Thursday 10 May 2007

Seduction and a cup of tea

This confusion hanging around in my head isn't stopping me from sleeping with him though. Sometimes I wish I had a bit more willpower but I can't seem to stop myself.

I stayed round at his flat for the first time last weekend and as soon as I saw him waiting for me at the station, my hands actually started getting clammy, and I think there was a rush of blood to my head as I went a little bit dizzy (although that could also have been the fact that I hadn't eaten in about 24 hours).

I was wearing no panties, a fact I whispered in his ear as we waited for the bus, and right away, I could see his cock grow hard through the denim of his skinny jeans. And my body responded almost immediately to his need so that every glance on that bus ride back to his burnt a hole in my skin.

Getting back to his, we didn't waste any time getting to his room and the first time was over before it even began as we both were on the point of coming as soon as clothes were off.

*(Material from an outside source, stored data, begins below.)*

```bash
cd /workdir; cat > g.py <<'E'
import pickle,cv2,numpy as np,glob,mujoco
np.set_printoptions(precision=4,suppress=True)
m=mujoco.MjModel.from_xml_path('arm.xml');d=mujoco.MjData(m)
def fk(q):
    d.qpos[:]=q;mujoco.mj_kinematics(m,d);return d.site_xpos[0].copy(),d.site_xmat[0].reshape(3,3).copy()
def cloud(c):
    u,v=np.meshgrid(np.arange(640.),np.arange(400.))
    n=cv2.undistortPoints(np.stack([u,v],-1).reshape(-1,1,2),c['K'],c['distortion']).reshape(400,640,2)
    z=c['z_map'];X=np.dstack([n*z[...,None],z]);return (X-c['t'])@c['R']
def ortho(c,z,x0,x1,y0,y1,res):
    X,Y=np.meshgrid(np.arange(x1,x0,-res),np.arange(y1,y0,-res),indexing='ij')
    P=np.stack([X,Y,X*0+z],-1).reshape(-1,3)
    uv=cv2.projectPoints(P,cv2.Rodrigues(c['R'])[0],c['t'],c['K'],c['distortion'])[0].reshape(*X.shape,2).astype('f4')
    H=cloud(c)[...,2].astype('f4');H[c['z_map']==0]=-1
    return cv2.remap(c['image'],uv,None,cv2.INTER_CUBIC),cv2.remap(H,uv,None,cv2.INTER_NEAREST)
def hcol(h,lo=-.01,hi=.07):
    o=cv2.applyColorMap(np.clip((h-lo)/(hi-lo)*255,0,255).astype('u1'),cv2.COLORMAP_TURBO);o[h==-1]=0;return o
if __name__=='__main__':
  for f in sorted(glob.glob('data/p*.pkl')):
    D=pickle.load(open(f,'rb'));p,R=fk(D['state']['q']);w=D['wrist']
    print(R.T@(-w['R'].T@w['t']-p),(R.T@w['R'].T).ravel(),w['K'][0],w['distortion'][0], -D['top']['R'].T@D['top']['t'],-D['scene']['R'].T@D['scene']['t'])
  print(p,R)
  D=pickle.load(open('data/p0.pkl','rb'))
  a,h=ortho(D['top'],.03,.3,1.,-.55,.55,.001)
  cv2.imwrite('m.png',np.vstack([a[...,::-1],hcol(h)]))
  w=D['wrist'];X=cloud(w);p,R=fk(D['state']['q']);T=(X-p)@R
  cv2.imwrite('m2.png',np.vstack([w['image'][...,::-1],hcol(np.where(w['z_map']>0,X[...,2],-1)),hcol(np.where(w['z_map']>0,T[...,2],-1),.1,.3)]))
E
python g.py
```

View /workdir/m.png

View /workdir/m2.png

And once we got that first rush of need out of our system, things calmed down to the point where once again, it almost seemed like we had been together as a couple for years. Instead of a mere five months, three of them when we were with other people.

I think what's confusing me is that I get along with him in so many ways, and that it's not just the bedroom stuff that blows my mind. Having been in relationships in the past, where it was either or, not both, it feels as though this is all a dream that could soon shatter. And I don't want to be left picking up the pieces.